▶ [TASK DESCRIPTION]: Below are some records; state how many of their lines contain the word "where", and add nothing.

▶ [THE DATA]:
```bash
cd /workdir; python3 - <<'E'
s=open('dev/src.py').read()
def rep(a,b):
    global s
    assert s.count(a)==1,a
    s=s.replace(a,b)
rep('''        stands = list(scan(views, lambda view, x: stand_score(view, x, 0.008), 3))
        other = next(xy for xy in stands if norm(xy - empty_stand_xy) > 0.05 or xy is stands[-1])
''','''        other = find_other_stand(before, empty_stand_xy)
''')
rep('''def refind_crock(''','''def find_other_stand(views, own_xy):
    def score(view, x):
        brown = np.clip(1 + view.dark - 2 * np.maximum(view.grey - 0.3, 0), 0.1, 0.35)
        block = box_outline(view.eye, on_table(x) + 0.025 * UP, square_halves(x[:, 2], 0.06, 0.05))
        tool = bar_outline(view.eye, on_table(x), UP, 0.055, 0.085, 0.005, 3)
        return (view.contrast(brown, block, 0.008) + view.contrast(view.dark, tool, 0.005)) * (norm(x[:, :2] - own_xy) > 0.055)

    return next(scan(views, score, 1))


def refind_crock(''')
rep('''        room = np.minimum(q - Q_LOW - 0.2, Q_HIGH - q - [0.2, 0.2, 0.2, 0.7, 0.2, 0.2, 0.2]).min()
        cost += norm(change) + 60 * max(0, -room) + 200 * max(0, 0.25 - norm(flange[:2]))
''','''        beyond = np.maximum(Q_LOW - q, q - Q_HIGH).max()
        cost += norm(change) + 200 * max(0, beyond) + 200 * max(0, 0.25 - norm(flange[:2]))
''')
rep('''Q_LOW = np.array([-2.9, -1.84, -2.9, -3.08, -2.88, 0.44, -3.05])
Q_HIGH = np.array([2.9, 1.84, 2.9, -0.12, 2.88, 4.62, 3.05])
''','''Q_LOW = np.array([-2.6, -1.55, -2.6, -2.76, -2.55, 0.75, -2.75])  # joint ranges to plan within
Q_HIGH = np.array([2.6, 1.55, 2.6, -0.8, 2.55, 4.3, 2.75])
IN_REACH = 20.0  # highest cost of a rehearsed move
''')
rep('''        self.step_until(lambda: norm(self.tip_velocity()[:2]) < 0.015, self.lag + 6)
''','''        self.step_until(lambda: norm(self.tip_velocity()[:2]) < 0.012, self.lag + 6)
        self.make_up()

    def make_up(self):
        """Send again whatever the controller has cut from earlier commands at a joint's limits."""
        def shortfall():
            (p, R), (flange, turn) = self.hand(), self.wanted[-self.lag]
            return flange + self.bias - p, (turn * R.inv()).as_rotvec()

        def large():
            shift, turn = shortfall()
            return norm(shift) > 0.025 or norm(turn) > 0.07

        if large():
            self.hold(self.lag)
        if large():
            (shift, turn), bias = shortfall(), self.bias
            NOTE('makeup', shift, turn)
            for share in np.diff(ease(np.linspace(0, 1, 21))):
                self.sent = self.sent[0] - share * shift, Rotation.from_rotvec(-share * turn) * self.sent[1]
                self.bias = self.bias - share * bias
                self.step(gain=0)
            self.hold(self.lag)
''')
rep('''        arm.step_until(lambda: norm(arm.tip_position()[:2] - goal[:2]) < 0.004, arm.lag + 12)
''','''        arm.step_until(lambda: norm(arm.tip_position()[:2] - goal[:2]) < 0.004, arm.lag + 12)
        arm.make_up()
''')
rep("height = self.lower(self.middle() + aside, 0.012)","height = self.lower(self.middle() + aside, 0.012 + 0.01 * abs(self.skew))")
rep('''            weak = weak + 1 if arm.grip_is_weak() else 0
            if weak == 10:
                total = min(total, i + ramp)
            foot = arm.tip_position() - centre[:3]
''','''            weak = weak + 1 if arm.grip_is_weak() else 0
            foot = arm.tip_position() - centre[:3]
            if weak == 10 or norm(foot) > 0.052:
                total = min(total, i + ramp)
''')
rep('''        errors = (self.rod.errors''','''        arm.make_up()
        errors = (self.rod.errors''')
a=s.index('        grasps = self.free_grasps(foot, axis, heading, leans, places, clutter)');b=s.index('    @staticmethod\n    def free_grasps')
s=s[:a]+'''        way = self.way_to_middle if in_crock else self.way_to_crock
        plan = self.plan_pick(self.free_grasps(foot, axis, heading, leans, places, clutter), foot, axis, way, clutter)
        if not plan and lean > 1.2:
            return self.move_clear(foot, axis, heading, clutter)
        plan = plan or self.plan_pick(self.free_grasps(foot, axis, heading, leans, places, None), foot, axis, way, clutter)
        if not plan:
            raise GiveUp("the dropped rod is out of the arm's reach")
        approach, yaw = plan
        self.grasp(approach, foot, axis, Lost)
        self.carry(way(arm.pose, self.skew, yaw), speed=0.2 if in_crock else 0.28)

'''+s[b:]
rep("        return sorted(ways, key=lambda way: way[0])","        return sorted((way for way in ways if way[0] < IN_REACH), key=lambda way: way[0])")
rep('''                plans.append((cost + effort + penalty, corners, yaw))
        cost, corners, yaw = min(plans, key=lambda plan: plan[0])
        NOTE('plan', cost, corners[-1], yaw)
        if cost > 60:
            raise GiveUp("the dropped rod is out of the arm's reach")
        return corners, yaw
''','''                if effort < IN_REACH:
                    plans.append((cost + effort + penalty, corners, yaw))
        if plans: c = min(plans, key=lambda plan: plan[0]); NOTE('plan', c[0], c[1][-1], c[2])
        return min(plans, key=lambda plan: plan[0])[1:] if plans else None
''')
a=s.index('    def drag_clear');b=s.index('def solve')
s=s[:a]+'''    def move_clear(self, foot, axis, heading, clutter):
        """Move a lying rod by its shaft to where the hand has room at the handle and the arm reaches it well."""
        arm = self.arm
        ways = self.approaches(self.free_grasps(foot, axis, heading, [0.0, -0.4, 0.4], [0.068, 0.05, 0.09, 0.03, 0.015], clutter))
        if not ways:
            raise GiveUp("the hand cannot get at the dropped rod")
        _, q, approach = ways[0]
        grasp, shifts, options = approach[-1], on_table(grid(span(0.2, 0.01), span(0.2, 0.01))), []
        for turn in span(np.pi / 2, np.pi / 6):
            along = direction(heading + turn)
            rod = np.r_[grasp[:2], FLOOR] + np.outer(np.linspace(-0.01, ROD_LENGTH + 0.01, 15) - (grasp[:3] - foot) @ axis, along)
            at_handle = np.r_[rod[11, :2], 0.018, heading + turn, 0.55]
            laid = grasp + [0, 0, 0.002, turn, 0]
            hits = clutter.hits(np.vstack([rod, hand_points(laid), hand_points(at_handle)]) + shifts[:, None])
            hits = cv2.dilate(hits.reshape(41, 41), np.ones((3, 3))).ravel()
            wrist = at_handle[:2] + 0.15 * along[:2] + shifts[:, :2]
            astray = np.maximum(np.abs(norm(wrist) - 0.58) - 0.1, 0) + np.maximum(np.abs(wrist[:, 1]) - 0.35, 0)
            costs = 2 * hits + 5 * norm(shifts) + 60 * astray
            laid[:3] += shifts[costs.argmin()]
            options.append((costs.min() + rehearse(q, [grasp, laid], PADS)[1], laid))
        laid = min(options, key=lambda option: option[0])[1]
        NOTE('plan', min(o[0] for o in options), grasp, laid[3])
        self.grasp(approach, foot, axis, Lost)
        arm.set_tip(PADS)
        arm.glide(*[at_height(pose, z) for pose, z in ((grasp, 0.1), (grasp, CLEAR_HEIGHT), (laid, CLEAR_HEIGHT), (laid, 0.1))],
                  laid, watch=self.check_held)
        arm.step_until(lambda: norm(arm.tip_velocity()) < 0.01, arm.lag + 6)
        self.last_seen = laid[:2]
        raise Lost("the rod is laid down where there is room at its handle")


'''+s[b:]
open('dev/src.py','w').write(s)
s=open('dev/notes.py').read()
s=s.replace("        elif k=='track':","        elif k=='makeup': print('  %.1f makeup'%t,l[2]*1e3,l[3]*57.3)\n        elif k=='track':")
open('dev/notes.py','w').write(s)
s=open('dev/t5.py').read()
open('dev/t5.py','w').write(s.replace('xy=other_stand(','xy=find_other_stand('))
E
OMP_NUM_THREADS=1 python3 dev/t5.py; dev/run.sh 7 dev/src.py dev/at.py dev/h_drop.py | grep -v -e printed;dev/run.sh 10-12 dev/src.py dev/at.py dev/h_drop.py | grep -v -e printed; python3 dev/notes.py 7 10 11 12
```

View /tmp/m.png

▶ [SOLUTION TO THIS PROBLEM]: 2